The goal is to send a welcoming message to high-tech companies with the potential to build unmanned vehicles. Come to Florida and experiment on our highways.

This bill is potentially hazardous, even though it requires robot cars to be monitored by humans who can quickly take control. The only reason to test a robot car in the chaos of everyday traffic is to find out what might go wrong. The right places to optimize safety are the test track, parking lot, cow pasture, anywhere but on busy public roads.

Google already is testing driverless cars with human monitors, so the topic is timely. Last year after Nevada authorized the testing of self-guided cars on its roads, Singularityhub.com gushed that the people of Nevada "stand to reap huge benefits from a transportation system that is potentially safer and more energy-efficient than what's on the streets today."

Similar wishful thinking seems to be behind the Florida proposal. But just because you can test a car in Nevada or Florida doesn't mean you would build it or its components here. Kitty Hawk did not become the center of the aviation industry.

Part of the bill is farsighted and correct. It gives the Department of Highway Safety and Motor Vehicles two years to report to the Legislature on suggested standards for licensing and operating a car without a driver.

That's enough time to explore the challenges, including liability for accidents and mistakes. Until then, the bill should be amended to allow experimentation on public streets only for brief demonstration periods under special permission and oversight. The bill would allow unlimited testing before the manufacturer, or possibly backyard inventor, even certifies the car meets safety requirements.

"It's hard to simulate a million miles of road driving," Brandes tells us in defense of his bill. He says engineers need real-world experience, such as what the car does if it encounters an elderly person walking across the road.

"The only way we learn," he says, "is let it ride."

We ask, what's the rush? It will be many years, if ever, before driverless vehicles become practical for consumers, taxi companies and trucking lines. First will come crash-avoidance systems, likely based on satellite-positioning, radar and vehicle-to-vehicle communication.

Your future car's computer might sense that another car is approaching a red light so fast it can't possibly stop without hitting you. A warning buzzer might alert you to slow down or stop. In some visions of this technology, the computer would brake for you.

Such aids, including self-steered parking now offered in some cars, fall far short of the technology this bill addresses. It foresees an artificial intelligence smart enough to choose to hit the dog on the sidewalk instead of the child who darted into the road. It expects the robot brain to be superior to the human to allow roads to carry more and faster traffic while eliminating crashes.

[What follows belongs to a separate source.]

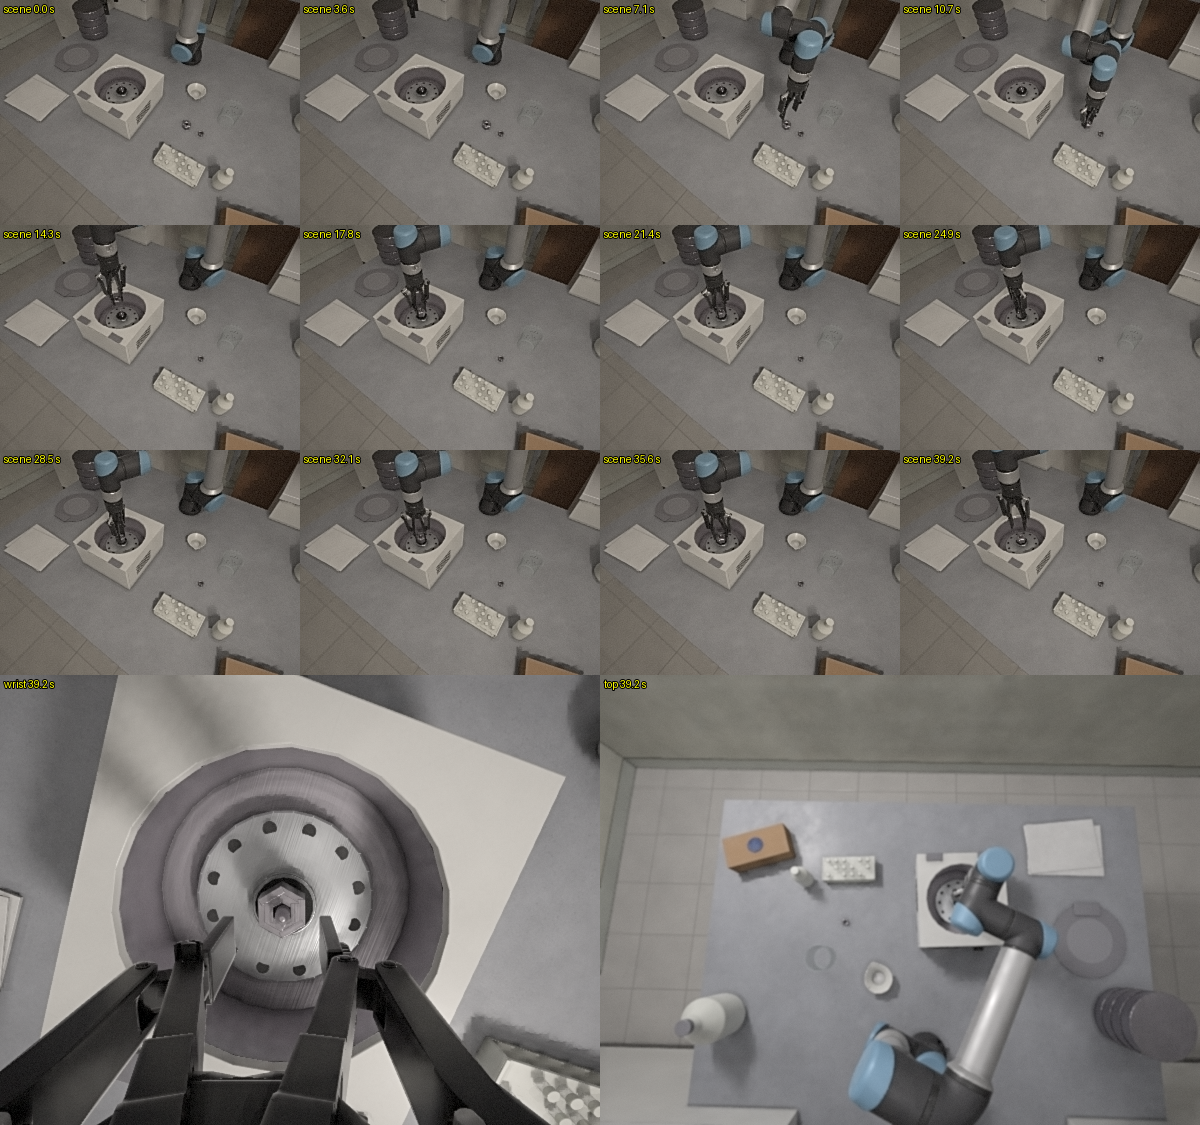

The military too is interested. Any foolproof machine that could navigate through traffic, brake for squirrels and understand the significance of a stopped school bus would be a formidable combat vehicle, useful at any price.

The Army Research Laboratory has been working on the challenges. Research is being done at appropriate places like the Aberdeen Proving Ground in Maryland.

Those are safe sites to find out what happens if a bug smashes into and obscures a sensor; if the computer or GPS blacks out at high speed; to find out whether the computer's IQ falls after being left out in the hot sun all day; or how it reacts should the accelerator stick. Let the machine prove it can see the difference between a mannequin and shrub. Experiments also will suggest what level of education is needed by the owners and how often the computerized controls need testing and adjustment.

Perhaps it would be instructive to race robot cars on a NASCAR track.

No, says Brandes: "We know they can go in a circle." But we don't know whether they can truly drive.

To turn them loose on today's roads would pointlessly put the cart in front of the horse.